In X-ray crystallography we can measure the intensity of each diffracted beam, but the phase of the wave is lost, making it impossible to reconstruct the electron density directly. Hauptman and Karle solved this famous “phase problem” by introducing probability-based “direct methods.” They derived mathematical relationships among many reflections and created a protocol that estimates phases collectively. As a result, small-molecule crystal structures that once required months of trial and error could be solved in days or even hours. Being able to pin down the 3-D shape of drug candidates so quickly speeds up drug discovery and benefits industries that rely on precise materials such as catalysts and batteries.
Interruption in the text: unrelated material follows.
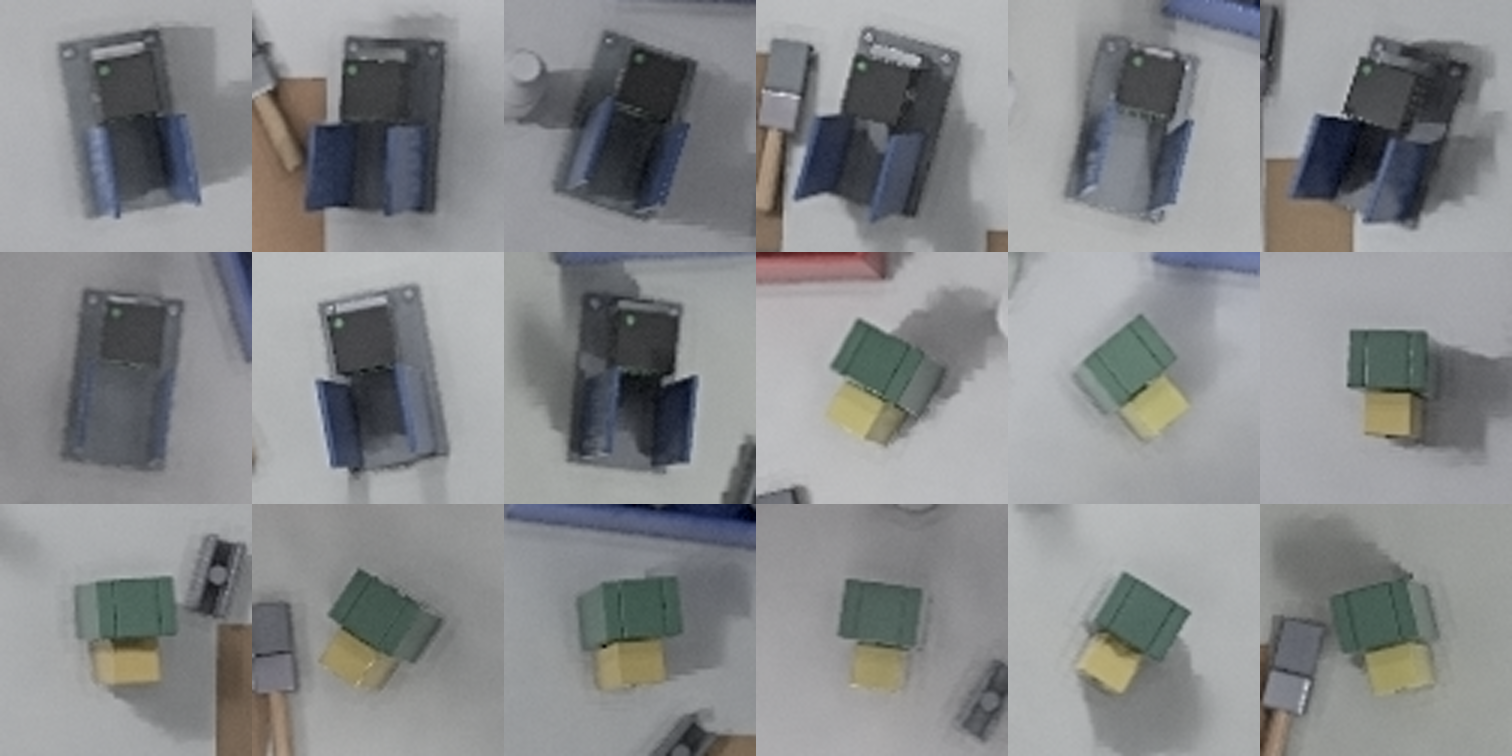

To obtain the electron density ρ(r) from diffraction data I(hkl) we must perform an inverse Fourier transform, but this requires the phases φ(hkl), which are not measured experimentally. Hauptman and Karle used the real-space constraints that electron density is non-negative and localized at atomic positions, and from the distribution of normalized structure factors (E values) they computed structure invariants. Their tangent formula supplies phase correlations among three or more reflections and serves as the workhorse for iteratively improving an initial phase set. The theory was embodied in computer programs such as MULTAN, SHELXS and SIR, bringing essentially automatic ab initio structure determination of small molecules with up to ~200 atoms. Direct methods were later extended to electron diffraction, enabling the analysis of nanocrystals and complex inorganic oxides and thus widening the reach of structural chemistry. More recently, hybrid strategies like SHELXD and ARCIMBOLDO apply the principles to proteins, showing that the concept can be stretched to macromolecules as well.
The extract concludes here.